Ketua Elang 3 Hambalang Riau, Pebriyan Winaldi, mengungkapkan pihaknya telah melakukan penelusuran terhadap pihak pemegang KSO. Hasilnya, pengelola tersebut bukan berasal dari masyarakat Riau. “Pengusaha itu bukan orang lokal.
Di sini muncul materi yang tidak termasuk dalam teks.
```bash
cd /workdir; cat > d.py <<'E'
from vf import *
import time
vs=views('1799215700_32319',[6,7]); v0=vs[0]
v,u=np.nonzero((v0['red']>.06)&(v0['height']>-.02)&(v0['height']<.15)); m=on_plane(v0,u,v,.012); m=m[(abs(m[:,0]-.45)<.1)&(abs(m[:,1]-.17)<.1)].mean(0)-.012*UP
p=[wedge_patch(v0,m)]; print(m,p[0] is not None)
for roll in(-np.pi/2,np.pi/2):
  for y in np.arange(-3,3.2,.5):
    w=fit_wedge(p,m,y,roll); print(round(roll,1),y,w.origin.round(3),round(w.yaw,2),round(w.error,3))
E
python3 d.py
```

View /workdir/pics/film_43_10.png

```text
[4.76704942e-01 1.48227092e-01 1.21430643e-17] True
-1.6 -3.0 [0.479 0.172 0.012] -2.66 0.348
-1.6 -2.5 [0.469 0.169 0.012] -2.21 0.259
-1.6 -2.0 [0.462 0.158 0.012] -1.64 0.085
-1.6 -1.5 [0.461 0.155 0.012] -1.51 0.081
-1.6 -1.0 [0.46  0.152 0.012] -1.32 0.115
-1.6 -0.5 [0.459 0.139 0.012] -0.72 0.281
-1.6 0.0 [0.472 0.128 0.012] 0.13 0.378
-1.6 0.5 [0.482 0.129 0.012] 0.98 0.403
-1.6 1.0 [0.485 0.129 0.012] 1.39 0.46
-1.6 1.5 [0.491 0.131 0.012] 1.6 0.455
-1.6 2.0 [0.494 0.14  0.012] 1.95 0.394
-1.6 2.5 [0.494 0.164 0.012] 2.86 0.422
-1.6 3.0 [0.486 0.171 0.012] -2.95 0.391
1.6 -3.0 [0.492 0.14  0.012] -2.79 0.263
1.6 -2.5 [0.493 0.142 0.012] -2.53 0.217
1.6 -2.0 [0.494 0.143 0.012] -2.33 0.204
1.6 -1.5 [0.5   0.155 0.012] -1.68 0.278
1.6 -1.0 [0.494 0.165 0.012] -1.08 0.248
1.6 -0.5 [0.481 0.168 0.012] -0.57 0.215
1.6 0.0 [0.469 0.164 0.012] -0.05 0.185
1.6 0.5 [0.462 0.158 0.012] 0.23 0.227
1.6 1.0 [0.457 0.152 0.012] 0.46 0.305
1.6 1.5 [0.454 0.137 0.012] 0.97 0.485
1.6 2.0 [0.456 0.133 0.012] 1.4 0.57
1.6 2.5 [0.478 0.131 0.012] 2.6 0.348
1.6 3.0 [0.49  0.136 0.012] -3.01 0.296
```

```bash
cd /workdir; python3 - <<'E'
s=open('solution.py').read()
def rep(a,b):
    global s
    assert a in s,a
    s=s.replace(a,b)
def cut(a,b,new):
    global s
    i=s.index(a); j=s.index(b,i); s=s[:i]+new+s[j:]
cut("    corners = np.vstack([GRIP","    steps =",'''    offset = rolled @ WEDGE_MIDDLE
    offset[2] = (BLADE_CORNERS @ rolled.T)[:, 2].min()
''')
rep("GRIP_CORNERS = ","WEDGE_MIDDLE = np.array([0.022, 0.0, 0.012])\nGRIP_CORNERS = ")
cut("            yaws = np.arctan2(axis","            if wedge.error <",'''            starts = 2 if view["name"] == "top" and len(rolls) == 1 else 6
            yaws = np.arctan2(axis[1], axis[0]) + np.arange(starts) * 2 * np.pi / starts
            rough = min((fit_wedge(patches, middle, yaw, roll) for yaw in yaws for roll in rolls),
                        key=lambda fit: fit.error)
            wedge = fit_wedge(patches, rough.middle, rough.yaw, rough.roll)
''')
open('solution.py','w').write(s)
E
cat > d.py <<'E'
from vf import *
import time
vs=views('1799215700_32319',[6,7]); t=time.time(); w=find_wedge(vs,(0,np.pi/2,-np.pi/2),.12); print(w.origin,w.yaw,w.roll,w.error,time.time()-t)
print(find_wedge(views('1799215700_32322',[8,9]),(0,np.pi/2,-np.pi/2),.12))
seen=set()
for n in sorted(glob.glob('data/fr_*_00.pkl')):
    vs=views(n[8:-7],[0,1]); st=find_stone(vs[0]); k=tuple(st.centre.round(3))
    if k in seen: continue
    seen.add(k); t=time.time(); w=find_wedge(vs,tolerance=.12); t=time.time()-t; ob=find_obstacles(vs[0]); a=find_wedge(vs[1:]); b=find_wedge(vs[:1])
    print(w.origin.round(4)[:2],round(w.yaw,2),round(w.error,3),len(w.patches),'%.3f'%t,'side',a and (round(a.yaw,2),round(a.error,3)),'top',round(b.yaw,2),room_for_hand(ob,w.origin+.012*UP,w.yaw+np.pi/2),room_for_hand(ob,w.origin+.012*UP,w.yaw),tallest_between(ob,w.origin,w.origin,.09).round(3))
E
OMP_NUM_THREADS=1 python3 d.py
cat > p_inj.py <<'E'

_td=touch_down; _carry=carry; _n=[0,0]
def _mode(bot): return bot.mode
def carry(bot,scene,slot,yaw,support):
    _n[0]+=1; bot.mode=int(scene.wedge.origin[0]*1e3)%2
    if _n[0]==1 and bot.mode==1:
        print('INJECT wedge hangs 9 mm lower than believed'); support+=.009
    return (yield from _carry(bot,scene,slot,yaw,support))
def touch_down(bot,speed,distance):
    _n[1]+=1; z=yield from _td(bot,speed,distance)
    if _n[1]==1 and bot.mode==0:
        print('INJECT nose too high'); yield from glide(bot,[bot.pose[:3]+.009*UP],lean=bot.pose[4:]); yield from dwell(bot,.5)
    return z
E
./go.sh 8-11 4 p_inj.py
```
Bahkan, kami menduga yang bersangkutan memiliki catatan tunggakan pajak dan kerap menjual aset pemerintah,” ujar Pebri, Jum'at (24/7).

Ia menegaskan, masyarakat Riau memiliki kemampuan untuk mengelola sumber daya di daerahnya sendiri tanpa harus melibatkan pihak asing. “Kami putra daerah Riau masih sanggup mengelola lahan di rumah kami ini. Kenapa harus diserahkan kepada asing? Kami pikir keputusan Direktur Agrinas ini sangat-sangat blunder,” tegasnya.

Lebih jauh, Pebri juga menyoroti peran Hashim Djojohadikusumo dalam penunjukan Direktur Agrinas. Ia menilai penunjukan Mohammad Abdul Ghani sebagai Direktur merupakan langkah yang keliru. Menurutnya, Abdul Ghani diduga tidak berpihak pada kepentingan masyarakat lokal dan cenderung pro terhadap kepentingan asing.

“Abdul Ghani sebaiknya mundur saja dari jabatan Direktur PT Agrinas Palma Nusantara,” tandas Pebri.

Tak hanya itu, pihaknya juga mendesak Presiden Prabowo Subianto untuk segera mengevaluasi dan mencopot Direktur Agrinas, Mohammad Abdul Ghani, jika terbukti tidak berpihak pada kepentingan nasional dan masyarakat daerah.

Selain desakan pergantian pimpinan, Elang 3 Hambalang Riau juga meminta agar KSO PT PAS di Batang Gangsal segera dievaluasi dan ditinjau ulang demi menjamin keadilan serta kesejahteraan masyarakat setempat.

Sebelumnya, masyarakat Desa Danau Rambai, Kecamatan Batang Gangsal, telah melakukan aksi unjuk rasa di depan kantor PT Agrinas Palma Nusantara. Dalam aksi tersebut, warga menyampaikan sejumlah tuntutan, antara lain meminta audit terhadap pihak-pihak yang terlibat, evaluasi kerja sama operasional (KSO) dengan PT PAS, serta membuka ruang dialog yang transparan.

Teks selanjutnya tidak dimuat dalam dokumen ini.